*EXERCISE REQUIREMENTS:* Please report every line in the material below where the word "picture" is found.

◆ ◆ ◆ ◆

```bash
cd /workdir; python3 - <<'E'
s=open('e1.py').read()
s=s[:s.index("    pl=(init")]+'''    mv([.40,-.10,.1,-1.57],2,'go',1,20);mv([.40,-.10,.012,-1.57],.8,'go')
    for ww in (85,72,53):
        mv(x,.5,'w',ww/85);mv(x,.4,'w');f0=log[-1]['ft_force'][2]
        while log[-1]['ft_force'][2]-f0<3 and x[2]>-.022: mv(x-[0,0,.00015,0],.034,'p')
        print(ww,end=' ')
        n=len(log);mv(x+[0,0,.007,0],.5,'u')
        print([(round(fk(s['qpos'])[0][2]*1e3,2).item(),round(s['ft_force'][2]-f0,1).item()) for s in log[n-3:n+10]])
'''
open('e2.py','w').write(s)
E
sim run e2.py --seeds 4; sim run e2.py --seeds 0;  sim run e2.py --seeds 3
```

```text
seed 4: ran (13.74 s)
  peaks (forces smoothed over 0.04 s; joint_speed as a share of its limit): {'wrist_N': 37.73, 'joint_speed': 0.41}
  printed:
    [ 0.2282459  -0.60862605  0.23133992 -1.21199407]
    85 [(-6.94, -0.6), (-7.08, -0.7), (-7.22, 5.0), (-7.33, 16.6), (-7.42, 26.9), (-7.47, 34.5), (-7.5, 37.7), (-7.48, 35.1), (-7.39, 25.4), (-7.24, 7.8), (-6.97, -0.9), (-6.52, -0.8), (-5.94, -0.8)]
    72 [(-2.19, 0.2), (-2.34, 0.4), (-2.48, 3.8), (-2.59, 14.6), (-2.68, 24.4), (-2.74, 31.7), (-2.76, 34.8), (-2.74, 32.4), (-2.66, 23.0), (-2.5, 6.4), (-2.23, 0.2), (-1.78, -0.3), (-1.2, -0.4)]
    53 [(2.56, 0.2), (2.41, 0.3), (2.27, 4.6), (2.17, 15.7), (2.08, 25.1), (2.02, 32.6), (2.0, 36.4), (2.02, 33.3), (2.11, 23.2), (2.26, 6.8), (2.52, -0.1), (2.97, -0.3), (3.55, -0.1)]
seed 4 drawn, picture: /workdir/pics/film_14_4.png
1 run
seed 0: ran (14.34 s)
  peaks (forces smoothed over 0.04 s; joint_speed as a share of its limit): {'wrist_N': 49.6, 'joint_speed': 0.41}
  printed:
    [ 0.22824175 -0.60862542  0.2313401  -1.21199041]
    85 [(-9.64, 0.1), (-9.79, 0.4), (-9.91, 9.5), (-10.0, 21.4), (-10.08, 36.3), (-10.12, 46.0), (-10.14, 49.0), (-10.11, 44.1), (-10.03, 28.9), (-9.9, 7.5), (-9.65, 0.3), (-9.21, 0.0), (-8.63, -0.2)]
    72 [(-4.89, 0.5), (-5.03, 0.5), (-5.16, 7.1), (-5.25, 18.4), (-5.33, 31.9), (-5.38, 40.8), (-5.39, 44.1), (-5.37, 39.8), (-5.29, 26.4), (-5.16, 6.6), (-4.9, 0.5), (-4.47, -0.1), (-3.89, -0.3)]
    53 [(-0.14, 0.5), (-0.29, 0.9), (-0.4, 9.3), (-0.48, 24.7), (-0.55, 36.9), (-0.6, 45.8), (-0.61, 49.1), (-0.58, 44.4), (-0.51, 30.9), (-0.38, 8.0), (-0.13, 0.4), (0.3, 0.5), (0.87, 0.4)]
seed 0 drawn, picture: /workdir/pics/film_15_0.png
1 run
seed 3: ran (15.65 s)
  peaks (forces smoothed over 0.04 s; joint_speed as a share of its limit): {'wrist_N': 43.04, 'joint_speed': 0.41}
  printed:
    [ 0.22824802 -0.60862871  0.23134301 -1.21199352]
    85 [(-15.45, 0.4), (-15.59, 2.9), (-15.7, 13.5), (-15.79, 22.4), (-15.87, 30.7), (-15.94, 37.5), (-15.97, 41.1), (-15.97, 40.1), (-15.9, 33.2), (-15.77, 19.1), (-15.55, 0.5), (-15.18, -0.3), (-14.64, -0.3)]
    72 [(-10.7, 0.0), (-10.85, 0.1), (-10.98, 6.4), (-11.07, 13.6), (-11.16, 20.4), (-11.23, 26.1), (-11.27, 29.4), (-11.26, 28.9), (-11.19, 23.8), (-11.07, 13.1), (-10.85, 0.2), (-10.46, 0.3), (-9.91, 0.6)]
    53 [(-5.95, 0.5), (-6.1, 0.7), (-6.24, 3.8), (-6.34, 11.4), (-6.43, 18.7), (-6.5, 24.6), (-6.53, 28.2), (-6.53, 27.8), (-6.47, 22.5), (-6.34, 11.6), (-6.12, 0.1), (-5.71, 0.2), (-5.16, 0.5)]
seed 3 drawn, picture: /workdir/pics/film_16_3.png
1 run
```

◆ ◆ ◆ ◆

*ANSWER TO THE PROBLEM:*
seed 4 drawn, picture: /workdir/pics/film_14_4.png
seed 0 drawn, picture: /workdir/pics/film_15_0.png
seed 3 drawn, picture: /workdir/pics/film_16_3.png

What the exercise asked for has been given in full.